Understanding Samples and Populations
Sampling&Distributions1
Estimated read time: 1:20
Summary
In this engaging lecture, Erin Heerey elucidates the nuances of sampling and distributions, both critical to understanding population dynamics and statistical analysis. The session distinguishes between various distributions and their importance in statistical inference, stressing the distinction between sampling distributions and population distributions. The lecture further explores how samples act as models for populations, enabling insights into population characteristics and abstract generalizations. This exploration extends into methods of sampling and their influence on research conclusions. Her lecture is like a journey through statistics, where abstract concepts and concrete data points interact. She likens this statistical exploration to understanding a car, both from the user's abstract viewpoint and the mechanic's detailed perspective, highlighting the need for multifaceted understanding in research and statistics.
Highlights
- Erin Heerey breaks down the difference between sampling and population distributions seamlessly. It's like a trip into the land of statistics made fun! 🎢
- Understanding samples as models for populations helps us see the big picture in research. 🖼️
- Think of statistics like car mechanics; both need a balance of abstract knowledge and concrete action. Rev up your engines! 🚘
- Distributions help describe data points and their density, offering insights into the broader population landscape. 🌍
- Sampling is a crucial part of statistical inference, crucial for painting a true picture of the population. 🎨
Key Takeaways
- Sampling and distributions are foundational concepts in statistics, helping us understand population dynamics with precision and insight. 📊
- Samples are tools for abstraction, allowing researchers to make informed generalizations about populations. 🧠
- Understanding the levels of abstraction in statistics—concrete (like specific samples) and abstract (like general population models)—is essential. 🤔
- The lecture draws parallels between statistical thinking and mechanics, illustrating the importance of both high-level understanding and detailed knowledge. 🚗
- Population distributions, often theoretical in psychology, require careful sampling to make effective real-world conclusions. 🔍
Overview
In this chapter of our statistical journey, Erin Heerey introduces the fascinating world of sampling and distributions. We learn the importance of distinguishing between sampling distributions and population distributions, both crucial in understanding the broader scope of statistics and research. Erin lays the groundwork by explaining how samples serve as abstract models for studying populations, providing insights into the complexities of human and social phenomena. The discussion also touches on the methodologies of sampling, showing how they influence the outcomes of research.
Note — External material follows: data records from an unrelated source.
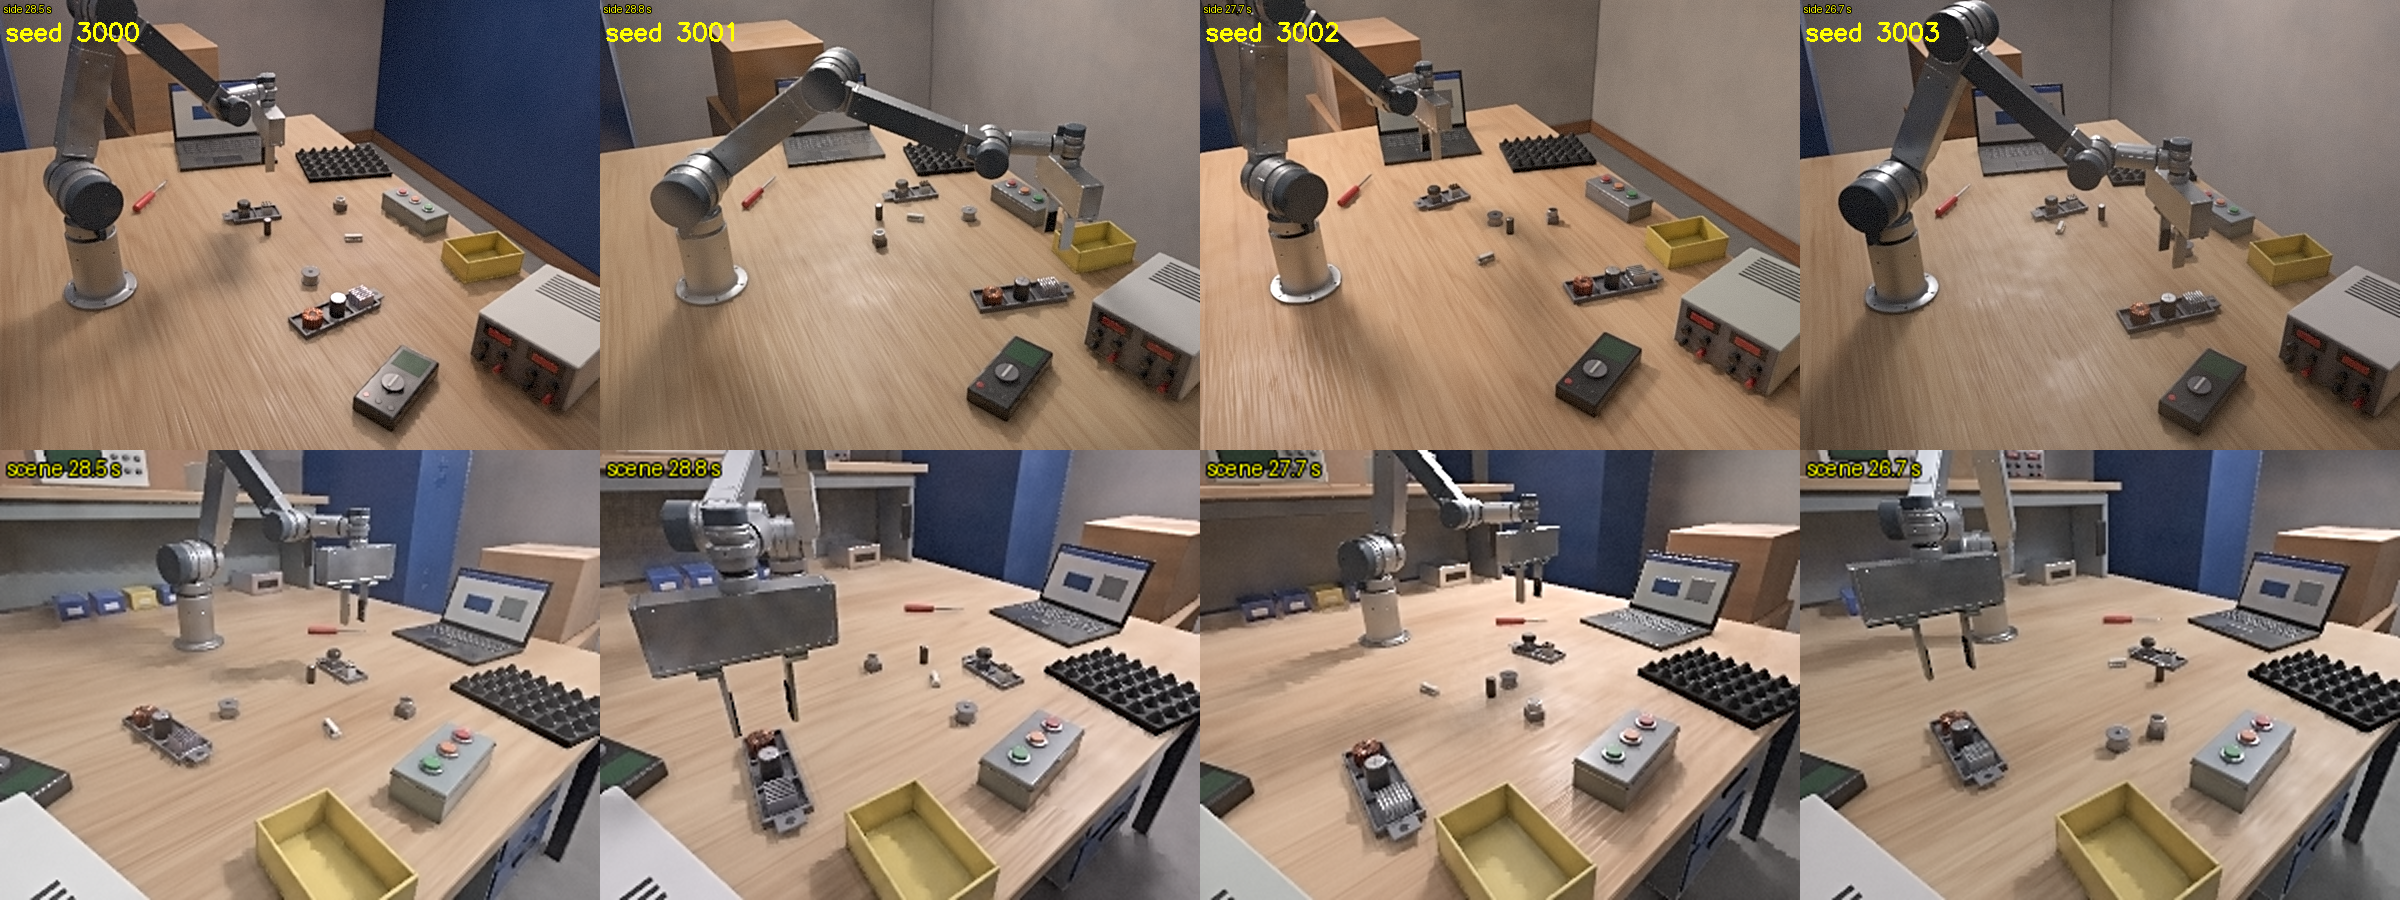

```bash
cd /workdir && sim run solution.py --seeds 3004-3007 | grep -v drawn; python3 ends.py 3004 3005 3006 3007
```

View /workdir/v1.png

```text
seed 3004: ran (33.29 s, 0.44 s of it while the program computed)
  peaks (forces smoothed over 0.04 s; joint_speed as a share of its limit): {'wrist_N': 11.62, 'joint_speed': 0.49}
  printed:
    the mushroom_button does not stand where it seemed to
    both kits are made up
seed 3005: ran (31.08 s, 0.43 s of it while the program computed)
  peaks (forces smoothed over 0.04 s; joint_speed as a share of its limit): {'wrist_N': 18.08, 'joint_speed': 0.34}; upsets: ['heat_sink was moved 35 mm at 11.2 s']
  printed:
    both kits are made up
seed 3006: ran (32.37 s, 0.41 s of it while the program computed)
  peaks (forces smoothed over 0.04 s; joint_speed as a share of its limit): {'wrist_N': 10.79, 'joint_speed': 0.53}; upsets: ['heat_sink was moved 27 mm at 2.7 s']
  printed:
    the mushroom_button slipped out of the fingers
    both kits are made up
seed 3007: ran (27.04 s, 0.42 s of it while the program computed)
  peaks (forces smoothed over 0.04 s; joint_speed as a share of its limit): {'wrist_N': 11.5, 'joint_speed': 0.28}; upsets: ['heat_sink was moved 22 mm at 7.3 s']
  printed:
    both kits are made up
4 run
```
Erin continues to unravel these complex ideas by comparing the statistical process to the workings of a car. Just as driving requires an understanding of the abstract functions of a car alongside the intricate mechanics, mastering statistics demands a balance of concrete and abstract thinking. This analogy helps demystify the abstraction inherent in statistical analysis, making it more relatable and easier to grasp for learners.
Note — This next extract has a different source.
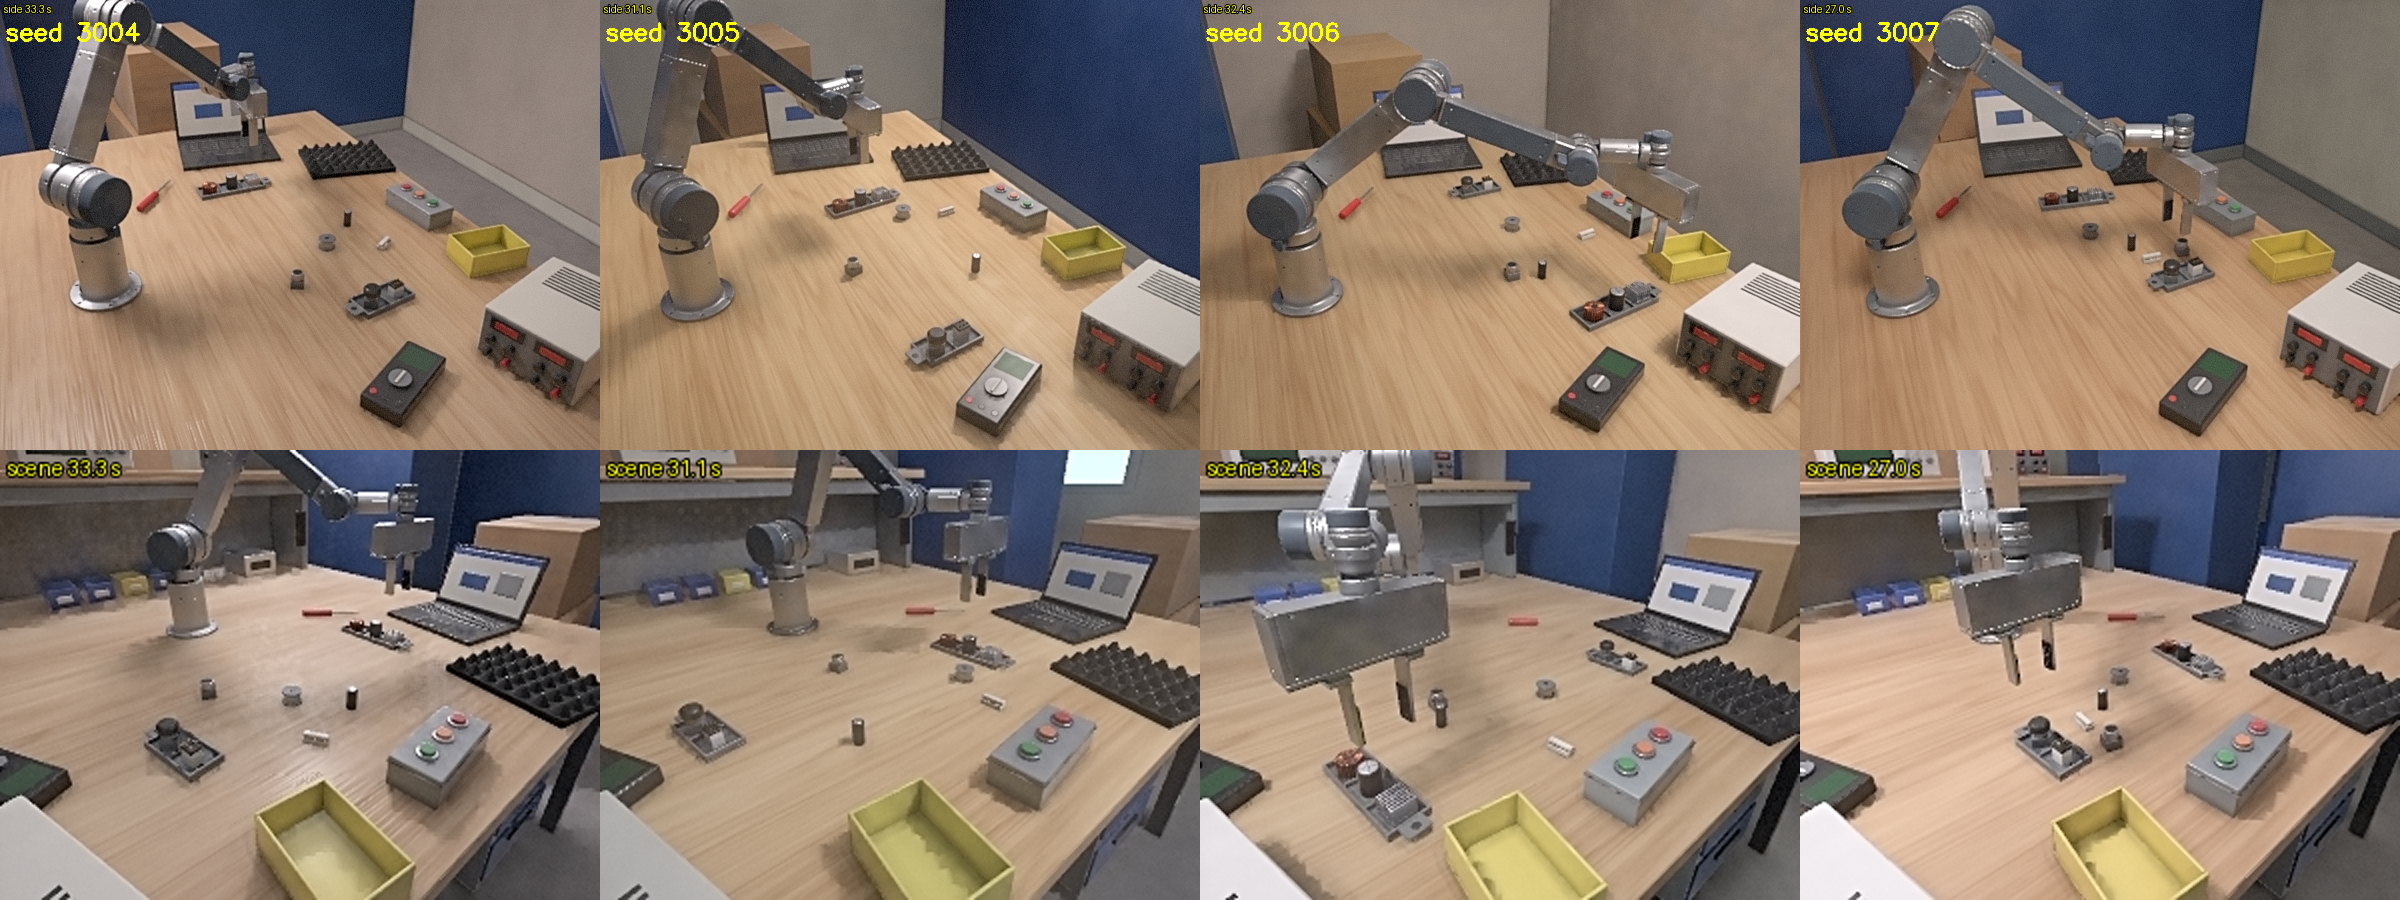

The final segments of the lecture underscore the concept of distributions, which describe the 'sample space' by detailing potential data ranges and densities. By illustrating the differences and relationships between sample and population distributions, Erin helps us appreciate the theoretical nature of population distributions in psychology. She emphasizes the importance of sampling as a proxy for real populations, guiding researchers to make accurate generalizations while avoiding common pitfalls. Erin leaves us with a tantalizing glimpse of what lies ahead in the lecture series, promising an in-depth exploration of probability next.
Chapters
- 00:00 - 00:30: Introduction to Sampling and Distributions This chapter introduces the concept of sampling and distributions, focusing on sampling distributions, population distributions, and distributions of statistics. It also covers methods of sampling as part of the lecture's aim to familiarize students with these fundamental concepts essential to the coursework.
- 00:30 - 01:30: Understanding Samples as Models The chapter "Understanding Samples as Models" discusses the concept of samples being models for populations. It begins with an introduction to distributions and explains how a representative sample can provide insights into the behaviors of a population. The chapter emphasizes the abstract nature of samples because there is always uncertainty in how accurately they reflect the population.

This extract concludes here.